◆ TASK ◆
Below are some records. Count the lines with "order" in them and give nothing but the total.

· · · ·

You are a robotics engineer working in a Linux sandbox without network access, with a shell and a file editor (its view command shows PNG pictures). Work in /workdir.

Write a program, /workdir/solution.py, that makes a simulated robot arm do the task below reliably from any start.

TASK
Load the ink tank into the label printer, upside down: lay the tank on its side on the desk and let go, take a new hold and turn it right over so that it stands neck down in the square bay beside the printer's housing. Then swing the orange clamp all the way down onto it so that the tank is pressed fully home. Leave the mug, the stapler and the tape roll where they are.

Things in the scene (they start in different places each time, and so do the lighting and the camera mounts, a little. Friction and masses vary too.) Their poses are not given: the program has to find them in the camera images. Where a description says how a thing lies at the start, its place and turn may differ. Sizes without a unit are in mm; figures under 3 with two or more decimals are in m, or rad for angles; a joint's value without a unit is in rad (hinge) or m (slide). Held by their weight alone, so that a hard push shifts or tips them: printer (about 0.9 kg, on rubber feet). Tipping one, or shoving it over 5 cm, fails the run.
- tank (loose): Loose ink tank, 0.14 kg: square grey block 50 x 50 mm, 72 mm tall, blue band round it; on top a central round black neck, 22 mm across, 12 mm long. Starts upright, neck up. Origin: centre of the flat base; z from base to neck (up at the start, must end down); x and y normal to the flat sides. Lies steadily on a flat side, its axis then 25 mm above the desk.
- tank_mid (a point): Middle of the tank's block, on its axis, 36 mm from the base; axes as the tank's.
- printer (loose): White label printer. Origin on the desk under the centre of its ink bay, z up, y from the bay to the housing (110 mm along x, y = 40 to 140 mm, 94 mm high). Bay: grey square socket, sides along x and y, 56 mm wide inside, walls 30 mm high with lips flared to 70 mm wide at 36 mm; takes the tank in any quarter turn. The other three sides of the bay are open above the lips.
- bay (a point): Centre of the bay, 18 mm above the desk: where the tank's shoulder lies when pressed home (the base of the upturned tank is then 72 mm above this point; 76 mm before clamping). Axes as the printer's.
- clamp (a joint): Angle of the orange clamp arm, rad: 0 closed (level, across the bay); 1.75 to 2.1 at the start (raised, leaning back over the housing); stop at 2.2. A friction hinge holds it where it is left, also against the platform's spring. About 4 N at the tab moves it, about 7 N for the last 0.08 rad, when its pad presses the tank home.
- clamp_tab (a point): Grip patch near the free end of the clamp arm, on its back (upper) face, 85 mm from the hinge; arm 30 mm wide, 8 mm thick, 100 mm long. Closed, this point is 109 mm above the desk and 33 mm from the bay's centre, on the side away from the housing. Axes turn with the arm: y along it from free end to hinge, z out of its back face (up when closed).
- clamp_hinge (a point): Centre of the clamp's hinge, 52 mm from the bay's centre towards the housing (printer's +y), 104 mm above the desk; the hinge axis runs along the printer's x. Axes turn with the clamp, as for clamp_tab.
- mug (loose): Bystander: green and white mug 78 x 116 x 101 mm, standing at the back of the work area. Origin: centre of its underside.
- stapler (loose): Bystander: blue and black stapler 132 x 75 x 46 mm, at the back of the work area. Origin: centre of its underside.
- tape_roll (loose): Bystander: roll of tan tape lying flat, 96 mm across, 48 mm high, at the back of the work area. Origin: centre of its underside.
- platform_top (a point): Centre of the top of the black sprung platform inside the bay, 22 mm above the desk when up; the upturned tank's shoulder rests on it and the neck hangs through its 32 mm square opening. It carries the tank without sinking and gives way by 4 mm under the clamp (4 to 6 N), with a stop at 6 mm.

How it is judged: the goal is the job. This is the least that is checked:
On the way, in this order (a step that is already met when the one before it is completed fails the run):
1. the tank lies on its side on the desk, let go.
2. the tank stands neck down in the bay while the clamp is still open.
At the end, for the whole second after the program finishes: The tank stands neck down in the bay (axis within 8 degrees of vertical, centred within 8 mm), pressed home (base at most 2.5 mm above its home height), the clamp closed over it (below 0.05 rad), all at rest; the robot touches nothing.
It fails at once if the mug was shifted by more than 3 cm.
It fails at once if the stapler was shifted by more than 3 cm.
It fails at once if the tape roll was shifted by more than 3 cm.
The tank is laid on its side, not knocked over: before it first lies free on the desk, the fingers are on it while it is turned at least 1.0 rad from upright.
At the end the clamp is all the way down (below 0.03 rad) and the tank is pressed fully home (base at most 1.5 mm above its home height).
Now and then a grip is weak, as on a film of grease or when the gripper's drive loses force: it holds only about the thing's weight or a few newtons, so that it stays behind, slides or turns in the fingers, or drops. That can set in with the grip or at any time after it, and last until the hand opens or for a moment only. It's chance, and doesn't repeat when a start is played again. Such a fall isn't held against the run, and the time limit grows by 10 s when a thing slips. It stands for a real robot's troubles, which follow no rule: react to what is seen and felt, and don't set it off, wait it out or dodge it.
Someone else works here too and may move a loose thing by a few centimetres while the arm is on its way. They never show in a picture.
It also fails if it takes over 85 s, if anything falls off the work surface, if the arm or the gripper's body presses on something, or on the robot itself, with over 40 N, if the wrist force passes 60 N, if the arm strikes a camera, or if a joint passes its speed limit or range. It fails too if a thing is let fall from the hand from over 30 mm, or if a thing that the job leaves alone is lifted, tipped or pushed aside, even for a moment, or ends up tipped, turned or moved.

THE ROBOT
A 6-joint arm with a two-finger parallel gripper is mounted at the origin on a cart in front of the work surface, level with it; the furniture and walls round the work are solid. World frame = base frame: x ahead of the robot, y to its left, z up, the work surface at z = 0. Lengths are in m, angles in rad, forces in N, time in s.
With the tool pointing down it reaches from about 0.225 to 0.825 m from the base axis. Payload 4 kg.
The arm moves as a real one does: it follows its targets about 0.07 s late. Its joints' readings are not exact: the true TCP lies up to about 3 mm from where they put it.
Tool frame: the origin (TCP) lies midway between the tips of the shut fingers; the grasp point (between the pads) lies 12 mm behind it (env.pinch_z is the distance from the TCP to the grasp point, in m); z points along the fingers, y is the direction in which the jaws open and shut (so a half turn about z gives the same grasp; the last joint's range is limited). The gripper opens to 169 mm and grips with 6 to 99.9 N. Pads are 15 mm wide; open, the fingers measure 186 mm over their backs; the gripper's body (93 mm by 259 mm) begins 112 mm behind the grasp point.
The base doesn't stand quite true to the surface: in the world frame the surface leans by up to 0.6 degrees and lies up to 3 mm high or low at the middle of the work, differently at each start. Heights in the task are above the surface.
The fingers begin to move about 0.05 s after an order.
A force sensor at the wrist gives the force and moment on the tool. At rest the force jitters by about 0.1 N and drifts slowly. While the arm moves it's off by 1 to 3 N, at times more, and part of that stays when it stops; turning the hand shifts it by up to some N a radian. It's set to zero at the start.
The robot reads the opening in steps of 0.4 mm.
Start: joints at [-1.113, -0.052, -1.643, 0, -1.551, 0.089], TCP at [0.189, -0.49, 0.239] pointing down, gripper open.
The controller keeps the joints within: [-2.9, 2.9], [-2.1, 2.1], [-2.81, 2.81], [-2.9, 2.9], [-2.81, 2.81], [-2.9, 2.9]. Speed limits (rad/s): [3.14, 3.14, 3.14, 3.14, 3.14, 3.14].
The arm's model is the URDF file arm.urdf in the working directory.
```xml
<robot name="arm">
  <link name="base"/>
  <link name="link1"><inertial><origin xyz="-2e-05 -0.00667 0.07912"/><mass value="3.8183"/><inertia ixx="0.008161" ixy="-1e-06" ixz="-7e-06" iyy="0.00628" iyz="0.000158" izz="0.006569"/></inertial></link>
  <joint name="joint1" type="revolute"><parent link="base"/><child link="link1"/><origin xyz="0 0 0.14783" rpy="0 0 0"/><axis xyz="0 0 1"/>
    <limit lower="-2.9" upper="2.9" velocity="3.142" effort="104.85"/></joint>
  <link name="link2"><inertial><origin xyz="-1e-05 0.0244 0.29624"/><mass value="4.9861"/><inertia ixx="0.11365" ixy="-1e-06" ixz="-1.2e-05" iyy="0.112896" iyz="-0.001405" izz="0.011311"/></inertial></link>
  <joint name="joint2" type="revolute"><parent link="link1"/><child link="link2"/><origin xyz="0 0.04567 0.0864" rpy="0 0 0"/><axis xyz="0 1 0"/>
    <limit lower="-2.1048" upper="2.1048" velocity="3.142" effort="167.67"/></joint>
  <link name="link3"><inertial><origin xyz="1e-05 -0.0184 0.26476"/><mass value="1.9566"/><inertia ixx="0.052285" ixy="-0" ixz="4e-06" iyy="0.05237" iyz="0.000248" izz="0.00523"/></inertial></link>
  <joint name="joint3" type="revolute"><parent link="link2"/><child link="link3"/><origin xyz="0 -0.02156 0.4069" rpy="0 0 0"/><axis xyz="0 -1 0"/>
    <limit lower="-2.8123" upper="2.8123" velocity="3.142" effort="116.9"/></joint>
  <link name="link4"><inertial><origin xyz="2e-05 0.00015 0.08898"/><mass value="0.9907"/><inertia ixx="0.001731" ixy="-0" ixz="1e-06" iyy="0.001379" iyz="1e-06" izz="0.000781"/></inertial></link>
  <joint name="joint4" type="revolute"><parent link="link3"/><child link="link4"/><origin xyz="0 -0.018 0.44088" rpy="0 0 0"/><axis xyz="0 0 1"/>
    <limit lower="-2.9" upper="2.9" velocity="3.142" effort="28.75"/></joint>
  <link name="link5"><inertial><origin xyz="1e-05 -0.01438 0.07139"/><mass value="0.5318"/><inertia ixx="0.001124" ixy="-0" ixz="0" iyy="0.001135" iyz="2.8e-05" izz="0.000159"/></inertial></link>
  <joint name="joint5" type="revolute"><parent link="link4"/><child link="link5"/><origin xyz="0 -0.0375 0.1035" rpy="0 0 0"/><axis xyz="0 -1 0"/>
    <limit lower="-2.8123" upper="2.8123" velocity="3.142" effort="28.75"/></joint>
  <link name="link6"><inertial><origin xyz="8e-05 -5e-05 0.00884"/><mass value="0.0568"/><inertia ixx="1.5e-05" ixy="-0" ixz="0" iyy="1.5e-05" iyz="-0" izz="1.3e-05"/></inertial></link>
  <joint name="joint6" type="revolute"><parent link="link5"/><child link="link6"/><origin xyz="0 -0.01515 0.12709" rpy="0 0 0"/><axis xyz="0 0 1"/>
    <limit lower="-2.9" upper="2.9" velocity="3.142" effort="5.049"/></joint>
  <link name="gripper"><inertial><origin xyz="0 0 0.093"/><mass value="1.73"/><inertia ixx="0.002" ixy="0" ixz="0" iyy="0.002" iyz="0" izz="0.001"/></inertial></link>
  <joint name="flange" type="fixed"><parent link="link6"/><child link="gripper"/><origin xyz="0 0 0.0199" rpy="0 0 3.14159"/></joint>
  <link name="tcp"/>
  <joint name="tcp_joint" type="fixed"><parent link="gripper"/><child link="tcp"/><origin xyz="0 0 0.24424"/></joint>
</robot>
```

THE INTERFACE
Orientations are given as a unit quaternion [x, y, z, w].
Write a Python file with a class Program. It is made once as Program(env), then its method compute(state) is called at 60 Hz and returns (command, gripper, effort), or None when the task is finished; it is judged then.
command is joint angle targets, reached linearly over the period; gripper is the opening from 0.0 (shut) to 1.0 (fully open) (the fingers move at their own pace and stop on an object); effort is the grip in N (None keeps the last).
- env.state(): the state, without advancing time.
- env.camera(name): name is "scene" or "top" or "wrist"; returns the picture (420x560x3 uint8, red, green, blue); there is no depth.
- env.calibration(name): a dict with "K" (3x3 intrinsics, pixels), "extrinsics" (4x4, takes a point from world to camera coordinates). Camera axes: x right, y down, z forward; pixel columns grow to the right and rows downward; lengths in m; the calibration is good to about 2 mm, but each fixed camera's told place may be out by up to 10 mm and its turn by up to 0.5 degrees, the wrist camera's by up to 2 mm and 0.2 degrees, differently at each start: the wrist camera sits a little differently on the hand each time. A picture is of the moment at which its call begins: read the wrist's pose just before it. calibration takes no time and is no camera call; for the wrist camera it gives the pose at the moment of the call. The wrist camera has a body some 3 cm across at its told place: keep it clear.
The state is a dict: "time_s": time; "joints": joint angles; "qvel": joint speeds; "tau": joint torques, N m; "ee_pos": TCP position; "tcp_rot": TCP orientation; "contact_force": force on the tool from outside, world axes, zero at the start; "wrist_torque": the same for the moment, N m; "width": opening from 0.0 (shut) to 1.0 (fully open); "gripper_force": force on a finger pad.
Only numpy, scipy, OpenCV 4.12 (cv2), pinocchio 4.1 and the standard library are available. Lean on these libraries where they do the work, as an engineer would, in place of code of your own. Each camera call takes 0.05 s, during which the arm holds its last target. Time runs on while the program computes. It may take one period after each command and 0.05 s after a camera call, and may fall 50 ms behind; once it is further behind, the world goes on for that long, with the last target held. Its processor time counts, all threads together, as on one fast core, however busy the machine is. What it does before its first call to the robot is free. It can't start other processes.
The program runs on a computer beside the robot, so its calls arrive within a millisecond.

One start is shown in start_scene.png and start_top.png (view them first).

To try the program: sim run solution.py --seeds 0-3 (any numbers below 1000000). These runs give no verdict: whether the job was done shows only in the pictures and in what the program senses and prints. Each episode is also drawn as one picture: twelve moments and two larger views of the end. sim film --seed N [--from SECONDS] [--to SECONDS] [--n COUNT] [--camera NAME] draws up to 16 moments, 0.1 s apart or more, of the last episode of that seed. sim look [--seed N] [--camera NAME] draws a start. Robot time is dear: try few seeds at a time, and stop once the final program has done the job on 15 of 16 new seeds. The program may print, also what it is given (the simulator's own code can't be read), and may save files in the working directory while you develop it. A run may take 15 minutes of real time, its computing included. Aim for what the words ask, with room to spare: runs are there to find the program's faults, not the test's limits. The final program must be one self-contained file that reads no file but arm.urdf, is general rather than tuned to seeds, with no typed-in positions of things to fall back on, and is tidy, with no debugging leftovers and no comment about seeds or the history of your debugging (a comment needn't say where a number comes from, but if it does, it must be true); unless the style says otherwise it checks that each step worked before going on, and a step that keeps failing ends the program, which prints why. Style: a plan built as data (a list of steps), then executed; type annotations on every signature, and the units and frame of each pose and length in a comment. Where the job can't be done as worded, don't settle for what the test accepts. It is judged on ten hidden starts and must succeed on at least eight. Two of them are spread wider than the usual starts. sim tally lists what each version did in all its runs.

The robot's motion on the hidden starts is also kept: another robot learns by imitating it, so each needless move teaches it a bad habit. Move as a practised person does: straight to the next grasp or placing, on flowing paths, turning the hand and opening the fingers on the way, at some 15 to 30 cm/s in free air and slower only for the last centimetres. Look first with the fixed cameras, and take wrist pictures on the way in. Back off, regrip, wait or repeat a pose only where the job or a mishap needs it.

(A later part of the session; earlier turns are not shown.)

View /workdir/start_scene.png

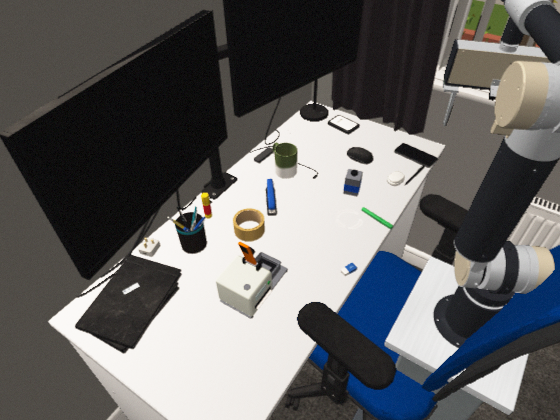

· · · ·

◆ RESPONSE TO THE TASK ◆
2